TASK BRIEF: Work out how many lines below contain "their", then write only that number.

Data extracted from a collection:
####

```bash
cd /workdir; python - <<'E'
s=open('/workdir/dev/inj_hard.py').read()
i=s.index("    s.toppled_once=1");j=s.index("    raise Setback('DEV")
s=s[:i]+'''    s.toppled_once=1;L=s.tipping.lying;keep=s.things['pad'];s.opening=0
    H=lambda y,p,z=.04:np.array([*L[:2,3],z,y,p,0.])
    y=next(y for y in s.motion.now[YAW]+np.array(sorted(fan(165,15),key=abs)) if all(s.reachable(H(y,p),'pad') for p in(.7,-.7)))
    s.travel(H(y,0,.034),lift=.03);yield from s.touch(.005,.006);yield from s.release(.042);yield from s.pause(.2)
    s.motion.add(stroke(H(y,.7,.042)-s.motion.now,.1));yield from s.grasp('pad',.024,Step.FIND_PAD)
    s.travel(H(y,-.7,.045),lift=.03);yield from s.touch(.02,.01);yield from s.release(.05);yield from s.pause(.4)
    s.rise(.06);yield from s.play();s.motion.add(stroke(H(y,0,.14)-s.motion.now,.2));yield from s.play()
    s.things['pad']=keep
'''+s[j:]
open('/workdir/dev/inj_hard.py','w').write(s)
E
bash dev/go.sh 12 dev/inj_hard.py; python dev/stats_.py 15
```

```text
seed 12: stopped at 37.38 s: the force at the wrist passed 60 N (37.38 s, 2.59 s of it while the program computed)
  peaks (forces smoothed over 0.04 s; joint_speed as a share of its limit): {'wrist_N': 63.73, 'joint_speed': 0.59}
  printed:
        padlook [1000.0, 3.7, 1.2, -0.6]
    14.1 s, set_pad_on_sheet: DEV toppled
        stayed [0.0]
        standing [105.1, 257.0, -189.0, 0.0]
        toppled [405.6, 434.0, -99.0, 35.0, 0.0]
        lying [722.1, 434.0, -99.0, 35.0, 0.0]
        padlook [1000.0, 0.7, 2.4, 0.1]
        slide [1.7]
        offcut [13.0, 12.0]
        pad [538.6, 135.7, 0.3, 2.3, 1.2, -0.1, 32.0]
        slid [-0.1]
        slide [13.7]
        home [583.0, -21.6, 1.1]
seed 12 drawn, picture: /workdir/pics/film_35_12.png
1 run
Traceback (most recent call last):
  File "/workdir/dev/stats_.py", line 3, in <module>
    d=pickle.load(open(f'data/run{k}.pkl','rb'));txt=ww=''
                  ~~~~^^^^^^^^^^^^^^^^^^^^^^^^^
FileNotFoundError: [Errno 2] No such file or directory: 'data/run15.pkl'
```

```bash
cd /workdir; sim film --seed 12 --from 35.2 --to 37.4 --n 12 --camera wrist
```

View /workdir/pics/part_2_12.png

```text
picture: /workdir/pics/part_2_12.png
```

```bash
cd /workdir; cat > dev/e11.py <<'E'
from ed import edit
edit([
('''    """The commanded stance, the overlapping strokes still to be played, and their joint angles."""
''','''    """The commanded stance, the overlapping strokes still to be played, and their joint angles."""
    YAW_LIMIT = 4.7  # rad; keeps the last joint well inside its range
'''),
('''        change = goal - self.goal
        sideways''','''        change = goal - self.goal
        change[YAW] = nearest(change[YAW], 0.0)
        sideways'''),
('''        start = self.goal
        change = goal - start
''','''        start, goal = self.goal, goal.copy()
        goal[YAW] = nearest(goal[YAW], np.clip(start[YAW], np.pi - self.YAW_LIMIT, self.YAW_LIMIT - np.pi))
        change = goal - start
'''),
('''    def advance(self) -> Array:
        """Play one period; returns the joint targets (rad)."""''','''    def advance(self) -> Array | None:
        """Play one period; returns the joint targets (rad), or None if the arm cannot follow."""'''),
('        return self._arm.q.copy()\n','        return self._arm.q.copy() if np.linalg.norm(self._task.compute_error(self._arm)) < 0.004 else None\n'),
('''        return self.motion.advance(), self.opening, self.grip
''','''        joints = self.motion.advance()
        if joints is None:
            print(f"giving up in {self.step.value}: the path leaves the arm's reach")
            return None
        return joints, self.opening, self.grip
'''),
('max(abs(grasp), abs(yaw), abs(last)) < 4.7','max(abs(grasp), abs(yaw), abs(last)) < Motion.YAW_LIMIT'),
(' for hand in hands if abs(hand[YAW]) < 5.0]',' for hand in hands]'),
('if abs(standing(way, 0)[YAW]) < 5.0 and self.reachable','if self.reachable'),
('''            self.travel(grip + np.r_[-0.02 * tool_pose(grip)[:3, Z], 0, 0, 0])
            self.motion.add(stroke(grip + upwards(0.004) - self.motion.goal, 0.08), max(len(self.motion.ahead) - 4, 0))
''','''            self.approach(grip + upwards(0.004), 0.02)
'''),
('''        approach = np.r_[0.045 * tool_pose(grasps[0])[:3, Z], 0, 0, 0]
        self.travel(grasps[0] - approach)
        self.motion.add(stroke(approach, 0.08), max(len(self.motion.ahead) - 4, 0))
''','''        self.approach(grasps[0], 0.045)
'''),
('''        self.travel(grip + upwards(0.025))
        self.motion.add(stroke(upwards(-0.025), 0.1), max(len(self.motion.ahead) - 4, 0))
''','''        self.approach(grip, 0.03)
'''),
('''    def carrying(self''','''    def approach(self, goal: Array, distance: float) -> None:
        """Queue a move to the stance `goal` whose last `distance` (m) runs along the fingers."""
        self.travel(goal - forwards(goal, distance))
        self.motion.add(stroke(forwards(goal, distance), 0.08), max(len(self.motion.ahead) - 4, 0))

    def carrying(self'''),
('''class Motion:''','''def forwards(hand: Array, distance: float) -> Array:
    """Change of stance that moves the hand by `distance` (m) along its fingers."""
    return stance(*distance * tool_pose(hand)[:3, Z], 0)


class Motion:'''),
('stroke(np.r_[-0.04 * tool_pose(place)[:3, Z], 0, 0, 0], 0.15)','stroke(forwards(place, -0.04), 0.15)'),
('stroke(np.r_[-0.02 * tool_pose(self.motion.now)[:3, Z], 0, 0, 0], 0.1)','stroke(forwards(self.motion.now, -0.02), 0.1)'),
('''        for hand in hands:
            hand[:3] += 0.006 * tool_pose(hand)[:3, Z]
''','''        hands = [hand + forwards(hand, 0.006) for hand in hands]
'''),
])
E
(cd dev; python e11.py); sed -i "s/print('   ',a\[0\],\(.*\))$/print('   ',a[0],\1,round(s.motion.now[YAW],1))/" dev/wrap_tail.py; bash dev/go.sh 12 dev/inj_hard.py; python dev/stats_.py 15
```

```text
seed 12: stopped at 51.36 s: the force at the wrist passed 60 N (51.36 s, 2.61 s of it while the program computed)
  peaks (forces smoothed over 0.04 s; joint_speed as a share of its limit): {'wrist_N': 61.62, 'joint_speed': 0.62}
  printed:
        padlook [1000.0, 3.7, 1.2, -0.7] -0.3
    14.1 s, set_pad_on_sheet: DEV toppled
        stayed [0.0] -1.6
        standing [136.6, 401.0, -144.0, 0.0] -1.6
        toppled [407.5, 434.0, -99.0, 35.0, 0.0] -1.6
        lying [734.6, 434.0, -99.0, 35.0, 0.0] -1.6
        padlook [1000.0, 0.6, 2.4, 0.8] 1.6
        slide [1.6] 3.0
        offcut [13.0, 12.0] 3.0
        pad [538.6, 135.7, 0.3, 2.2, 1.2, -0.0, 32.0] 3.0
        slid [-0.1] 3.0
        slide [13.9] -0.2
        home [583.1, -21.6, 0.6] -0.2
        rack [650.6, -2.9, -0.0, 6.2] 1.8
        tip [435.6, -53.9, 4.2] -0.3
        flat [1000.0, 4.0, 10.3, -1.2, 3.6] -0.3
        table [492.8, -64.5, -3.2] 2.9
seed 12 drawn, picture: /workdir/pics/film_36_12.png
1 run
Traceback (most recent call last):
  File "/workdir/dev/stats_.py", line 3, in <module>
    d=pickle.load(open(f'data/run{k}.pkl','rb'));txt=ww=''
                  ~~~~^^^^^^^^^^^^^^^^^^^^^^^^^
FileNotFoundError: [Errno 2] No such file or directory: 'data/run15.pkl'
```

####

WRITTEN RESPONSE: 2